2. What I need is a list of specific unknown problems we will encounter.
3. E-mail is not to be used to pass on information or data. It should be
used only for company business.
4. This project is so important, we can't let things that are more important
interfere with it.
5. Doing it right is no excuse for not meeting the schedule. No one will
believe you solved this problem in one day! We've been working on it for
months. Now, go act busy for a few weeks and I'll let you know when it's
time to tell them.
6. My Boss spent the entire weekend retyping a 25-page proposal that only
needed corrections. She claims the disk I gave her was damaged and she
couldn't edit it. The disk I gave her was write-protected.
7. Quote from the Boss: "Teamwork is a lot of people doing what *I* say."
8. "How About Friday?" My sister passed away and her funeral was scheduled
for Monday. When I told my Boss, he said she died so that I would have to
miss work on the busiest day of the year. He then asked if we could change
her burial to Friday. He said, "That would be better for me."

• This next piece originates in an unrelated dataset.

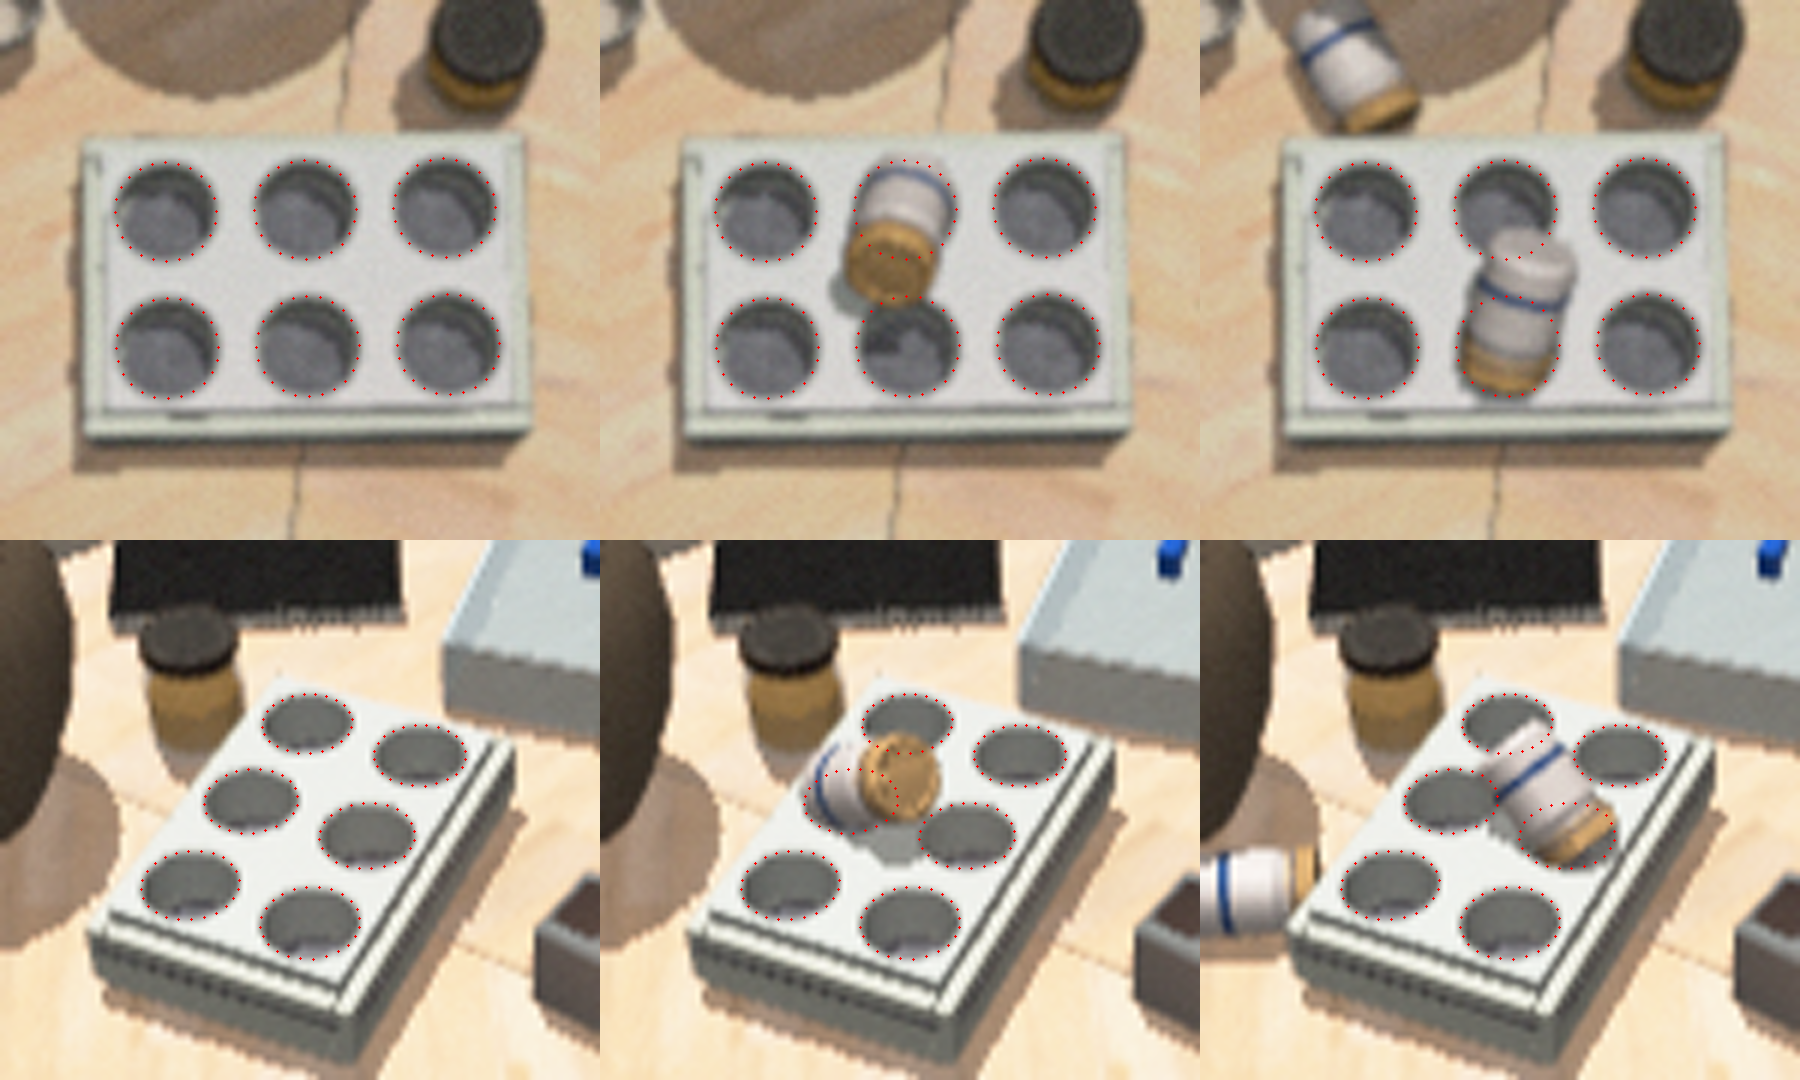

9. "We know that communication is a problem, but the company is not going to
discuss it with the employees."
10. We recently received a memo from senior management saying: "This is to
inform you that a memo will be issued today regarding the subject mentioned
above."
11. One day my Boss asked me to submit a status report to him concerning a
project I was working on. I asked him if tomorrow would be soon enough. He
said "If I wanted it tomorrow, I would have waited until tomorrow to ask for
it!"
12. Speaking the Same Language: As director of communications I was asked to
prepare a memo reviewing our company's training programs and materials. In
the body of the memo one of the sentences mentioned the "pedagogical
approach"
used by one of the training manuals. The day after I routed the memo to the
executive committee, I was called into the HR director's office, and told
that
the executive vice president wanted me out of the building by lunch. When I
asked why, I was told that she wouldn't stand for "perverts" (pedophiles?)
working in her
company. Finally he showed me her copy of the memo, with her demand that
I be
fired-and the word "pedagogical" circled in red. The HR manager was fairly
reasonable, and once he looked the word up in his dictionary, and made a copy
of the definition to send back to her, he told me not to worry. He would
take
care of it. Two days later a memo to the entire staff came out -directing us
that no words which could not be found in the local Sunday newspaper could be
used in company memos. A month later, I resigned. In accordance with
company
policy, I created
my resignation memo by pasting words together from the Sunday paper.
13. This gem is the closing paragraph of a nationally-circulated memo from a
large communications company: "(Company name) is endeavorily determined to
promote constant attention on current procedures of transacting business
focusing emphasis on innovative ways to better, if not supersede, the
expectations of quality!"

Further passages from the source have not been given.